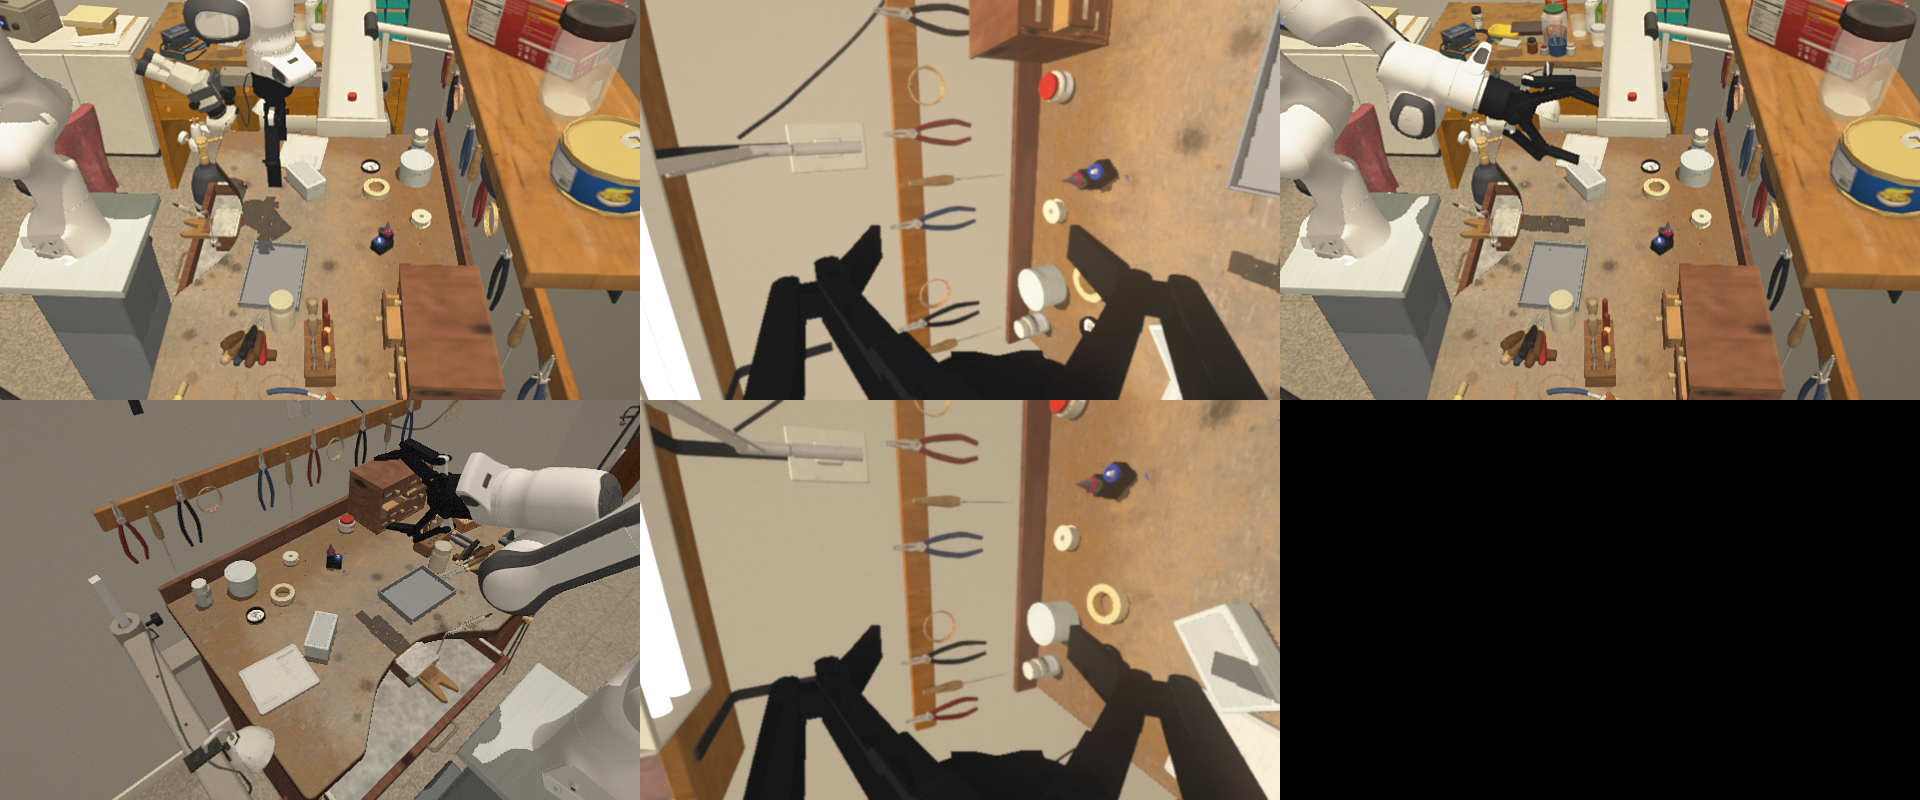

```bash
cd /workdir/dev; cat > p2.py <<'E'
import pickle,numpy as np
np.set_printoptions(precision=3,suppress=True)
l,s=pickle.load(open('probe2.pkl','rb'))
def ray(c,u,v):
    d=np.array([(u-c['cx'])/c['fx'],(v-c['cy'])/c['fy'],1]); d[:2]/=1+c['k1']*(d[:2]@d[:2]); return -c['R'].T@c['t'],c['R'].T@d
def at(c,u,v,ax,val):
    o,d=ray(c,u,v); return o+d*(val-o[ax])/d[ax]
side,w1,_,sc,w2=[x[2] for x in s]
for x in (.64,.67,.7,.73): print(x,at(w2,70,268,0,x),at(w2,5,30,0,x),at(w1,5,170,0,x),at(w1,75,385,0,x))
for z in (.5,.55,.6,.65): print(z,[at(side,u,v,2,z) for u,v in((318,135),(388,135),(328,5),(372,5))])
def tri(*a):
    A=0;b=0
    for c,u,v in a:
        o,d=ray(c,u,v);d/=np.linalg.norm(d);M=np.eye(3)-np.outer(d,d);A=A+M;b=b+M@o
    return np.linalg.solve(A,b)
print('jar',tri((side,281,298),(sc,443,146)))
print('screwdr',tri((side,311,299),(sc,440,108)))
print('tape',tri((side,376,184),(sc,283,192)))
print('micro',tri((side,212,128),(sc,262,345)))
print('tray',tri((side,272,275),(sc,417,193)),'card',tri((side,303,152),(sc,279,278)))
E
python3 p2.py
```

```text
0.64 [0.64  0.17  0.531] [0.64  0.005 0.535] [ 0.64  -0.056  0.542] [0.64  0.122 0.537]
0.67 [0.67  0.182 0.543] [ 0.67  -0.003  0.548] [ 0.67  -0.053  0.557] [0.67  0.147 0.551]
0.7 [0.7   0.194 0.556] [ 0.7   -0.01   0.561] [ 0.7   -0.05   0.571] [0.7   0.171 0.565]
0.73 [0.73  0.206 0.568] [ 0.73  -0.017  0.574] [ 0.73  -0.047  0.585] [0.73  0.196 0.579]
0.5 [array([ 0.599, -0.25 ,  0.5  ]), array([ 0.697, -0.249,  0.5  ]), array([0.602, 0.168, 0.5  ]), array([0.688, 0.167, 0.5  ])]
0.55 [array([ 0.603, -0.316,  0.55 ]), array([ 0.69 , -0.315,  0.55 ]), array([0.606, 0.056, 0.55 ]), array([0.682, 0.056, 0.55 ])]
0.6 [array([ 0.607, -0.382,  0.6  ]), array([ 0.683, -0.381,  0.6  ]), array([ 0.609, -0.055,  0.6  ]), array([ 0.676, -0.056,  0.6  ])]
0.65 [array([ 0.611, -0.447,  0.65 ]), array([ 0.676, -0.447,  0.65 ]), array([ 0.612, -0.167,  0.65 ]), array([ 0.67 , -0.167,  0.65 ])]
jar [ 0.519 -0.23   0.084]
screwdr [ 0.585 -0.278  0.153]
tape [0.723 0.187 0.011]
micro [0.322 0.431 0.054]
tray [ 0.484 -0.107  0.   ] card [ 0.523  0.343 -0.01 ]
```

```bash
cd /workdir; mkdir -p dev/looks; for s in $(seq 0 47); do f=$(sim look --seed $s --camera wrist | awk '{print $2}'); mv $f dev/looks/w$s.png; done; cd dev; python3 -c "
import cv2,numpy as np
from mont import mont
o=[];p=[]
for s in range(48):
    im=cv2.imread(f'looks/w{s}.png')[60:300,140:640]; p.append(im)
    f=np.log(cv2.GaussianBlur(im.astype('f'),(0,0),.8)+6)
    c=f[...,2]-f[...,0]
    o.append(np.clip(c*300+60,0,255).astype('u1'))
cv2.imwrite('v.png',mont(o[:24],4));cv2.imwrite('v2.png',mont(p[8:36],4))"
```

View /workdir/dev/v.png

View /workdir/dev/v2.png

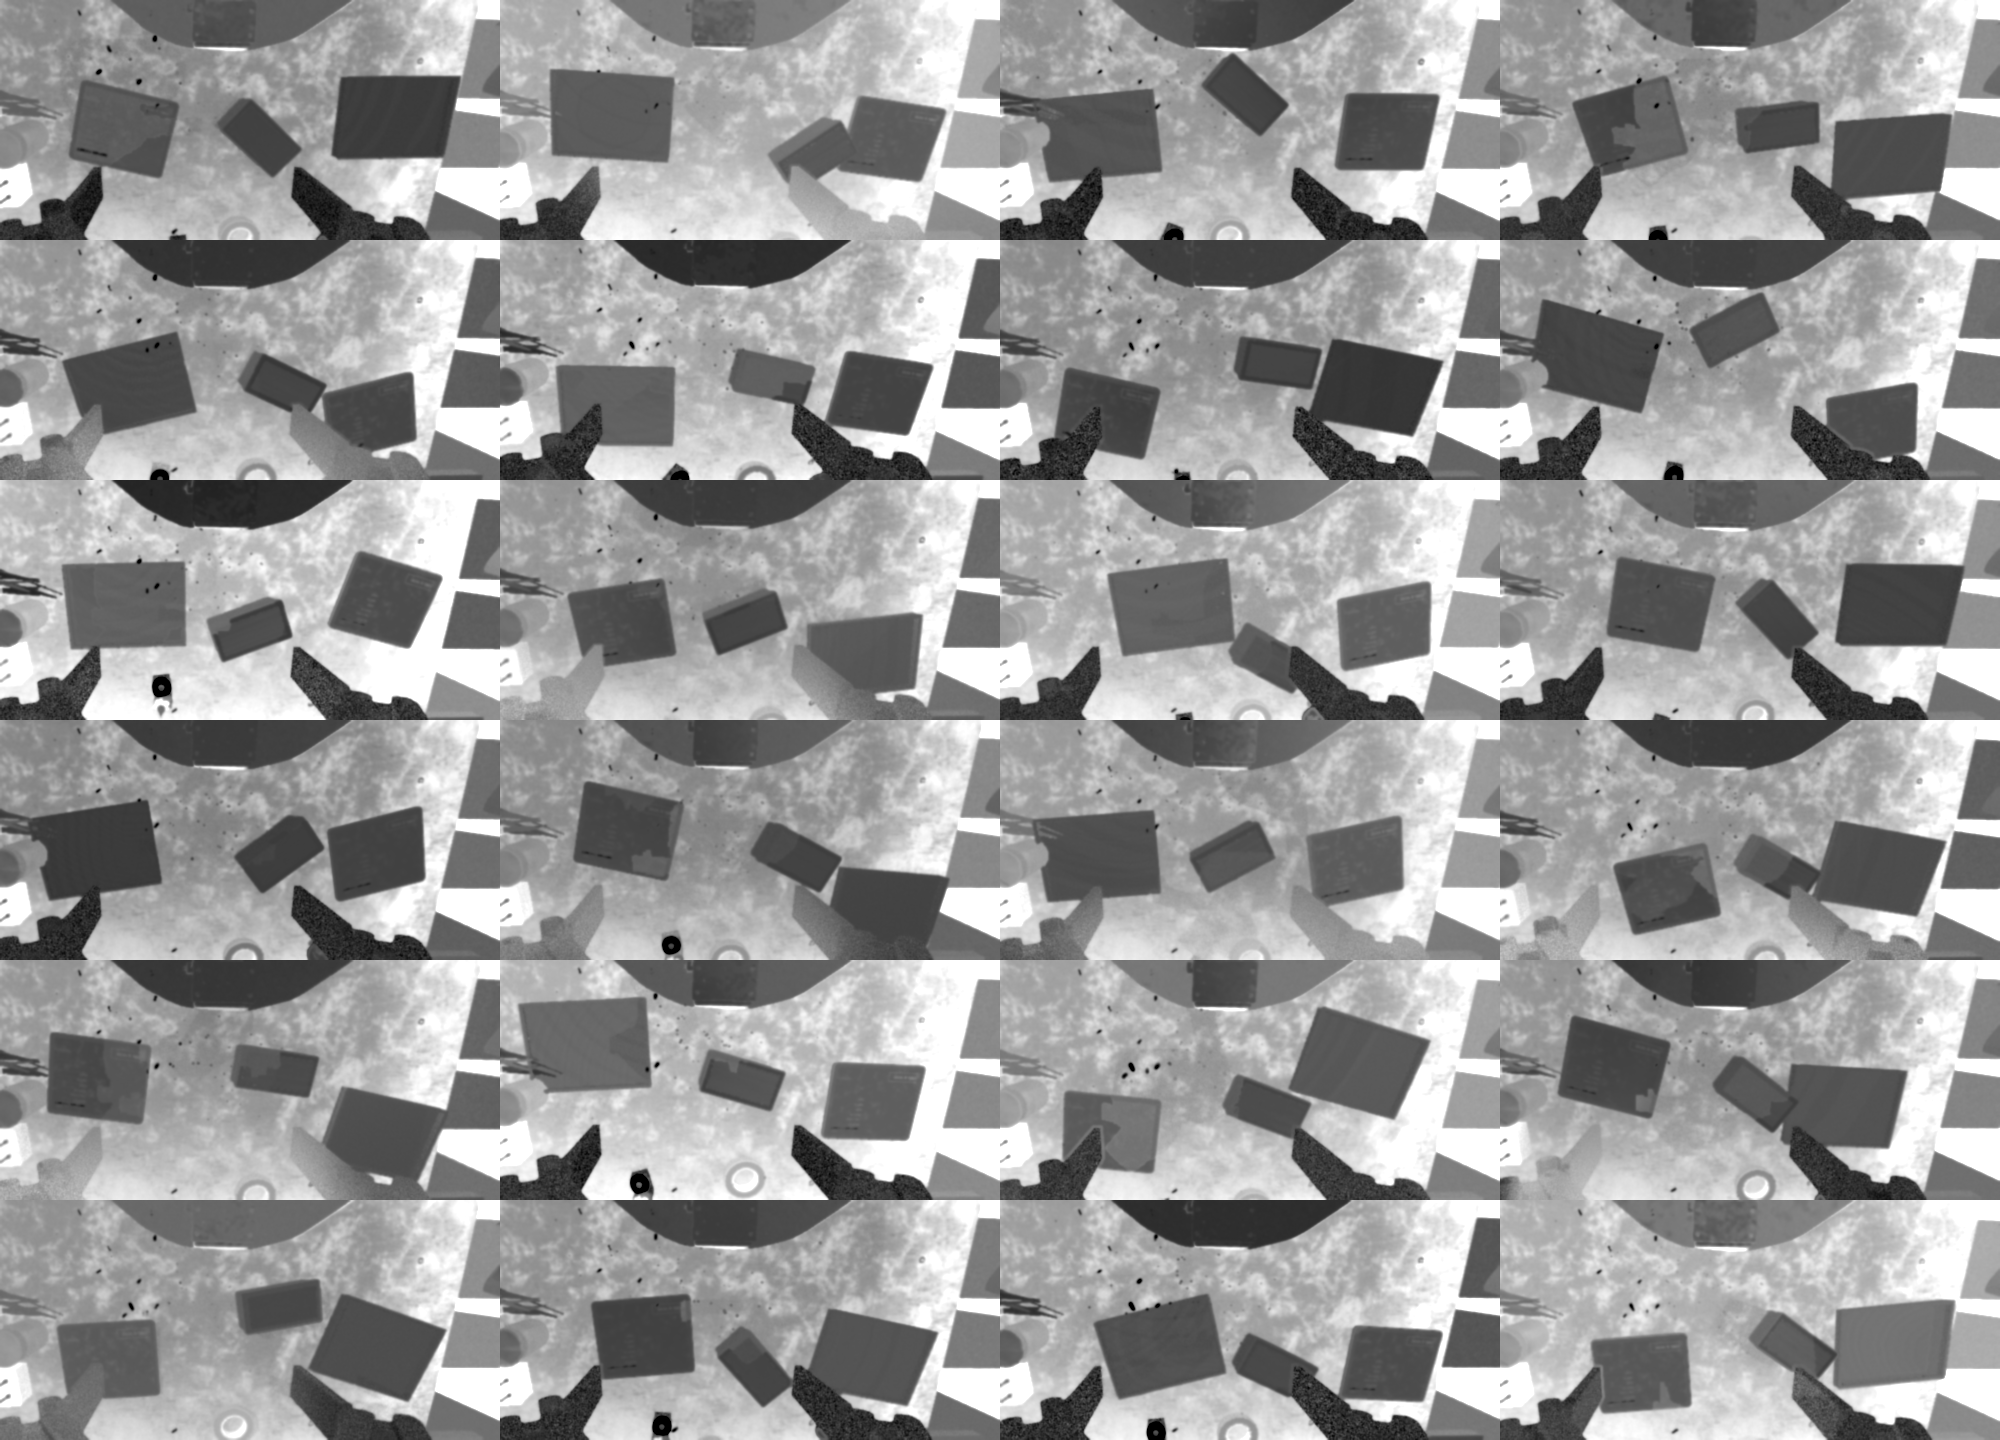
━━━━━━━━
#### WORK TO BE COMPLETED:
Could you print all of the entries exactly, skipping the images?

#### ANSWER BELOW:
```bash
cd /workdir/dev; cat > p2.py <<'E'
import pickle,numpy as np
np.set_printoptions(precision=3,suppress=True)
l,s=pickle.load(open('probe2.pkl','rb'))
def ray(c,u,v):
    d=np.array([(u-c['cx'])/c['fx'],(v-c['cy'])/c['fy'],1]); d[:2]/=1+c['k1']*(d[:2]@d[:2]); return -c['R'].T@c['t'],c['R'].T@d
def at(c,u,v,ax,val):
    o,d=ray(c,u,v); return o+d*(val-o[ax])/d[ax]
side,w1,_,sc,w2=[x[2] for x in s]
for x in (.64,.67,.7,.73): print(x,at(w2,70,268,0,x),at(w2,5,30,0,x),at(w1,5,170,0,x),at(w1,75,385,0,x))
for z in (.5,.55,.6,.65): print(z,[at(side,u,v,2,z) for u,v in((318,135),(388,135),(328,5),(372,5))])
def tri(*a):
    A=0;b=0
    for c,u,v in a:
        o,d=ray(c,u,v);d/=np.linalg.norm(d);M=np.eye(3)-np.outer(d,d);A=A+M;b=b+M@o
    return np.linalg.solve(A,b)
print('jar',tri((side,281,298),(sc,443,146)))
print('screwdr',tri((side,311,299),(sc,440,108)))
print('tape',tri((side,376,184),(sc,283,192)))
print('micro',tri((side,212,128),(sc,262,345)))
print('tray',tri((side,272,275),(sc,417,193)),'card',tri((side,303,152),(sc,279,278)))
E
python3 p2.py
```

```text
0.64 [0.64  0.17  0.531] [0.64  0.005 0.535] [ 0.64  -0.056  0.542] [0.64  0.122 0.537]
0.67 [0.67  0.182 0.543] [ 0.67  -0.003  0.548] [ 0.67  -0.053  0.557] [0.67  0.147 0.551]
0.7 [0.7   0.194 0.556] [ 0.7   -0.01   0.561] [ 0.7   -0.05   0.571] [0.7   0.171 0.565]
0.73 [0.73  0.206 0.568] [ 0.73  -0.017  0.574] [ 0.73  -0.047  0.585] [0.73  0.196 0.579]
0.5 [array([ 0.599, -0.25 ,  0.5  ]), array([ 0.697, -0.249,  0.5  ]), array([0.602, 0.168, 0.5  ]), array([0.688, 0.167, 0.5  ])]
0.55 [array([ 0.603, -0.316,  0.55 ]), array([ 0.69 , -0.315,  0.55 ]), array([0.606, 0.056, 0.55 ]), array([0.682, 0.056, 0.55 ])]
0.6 [array([ 0.607, -0.382,  0.6  ]), array([ 0.683, -0.381,  0.6  ]), array([ 0.609, -0.055,  0.6  ]), array([ 0.676, -0.056,  0.6  ])]
0.65 [array([ 0.611, -0.447,  0.65 ]), array([ 0.676, -0.447,  0.65 ]), array([ 0.612, -0.167,  0.65 ]), array([ 0.67 , -0.167,  0.65 ])]
jar [ 0.519 -0.23   0.084]
screwdr [ 0.585 -0.278  0.153]
tape [0.723 0.187 0.011]
micro [0.322 0.431 0.054]
tray [ 0.484 -0.107  0.   ] card [ 0.523  0.343 -0.01 ]
```

```bash
cd /workdir; mkdir -p dev/looks; for s in $(seq 0 47); do f=$(sim look --seed $s --camera wrist | awk '{print $2}'); mv $f dev/looks/w$s.png; done; cd dev; python3 -c "
import cv2,numpy as np
from mont import mont
o=[];p=[]
for s in range(48):
    im=cv2.imread(f'looks/w{s}.png')[60:300,140:640]; p.append(im)
    f=np.log(cv2.GaussianBlur(im.astype('f'),(0,0),.8)+6)
    c=f[...,2]-f[...,0]
    o.append(np.clip(c*300+60,0,255).astype('u1'))
cv2.imwrite('v.png',mont(o[:24],4));cv2.imwrite('v2.png',mont(p[8:36],4))"
```

View /workdir/dev/v.png

View /workdir/dev/v2.png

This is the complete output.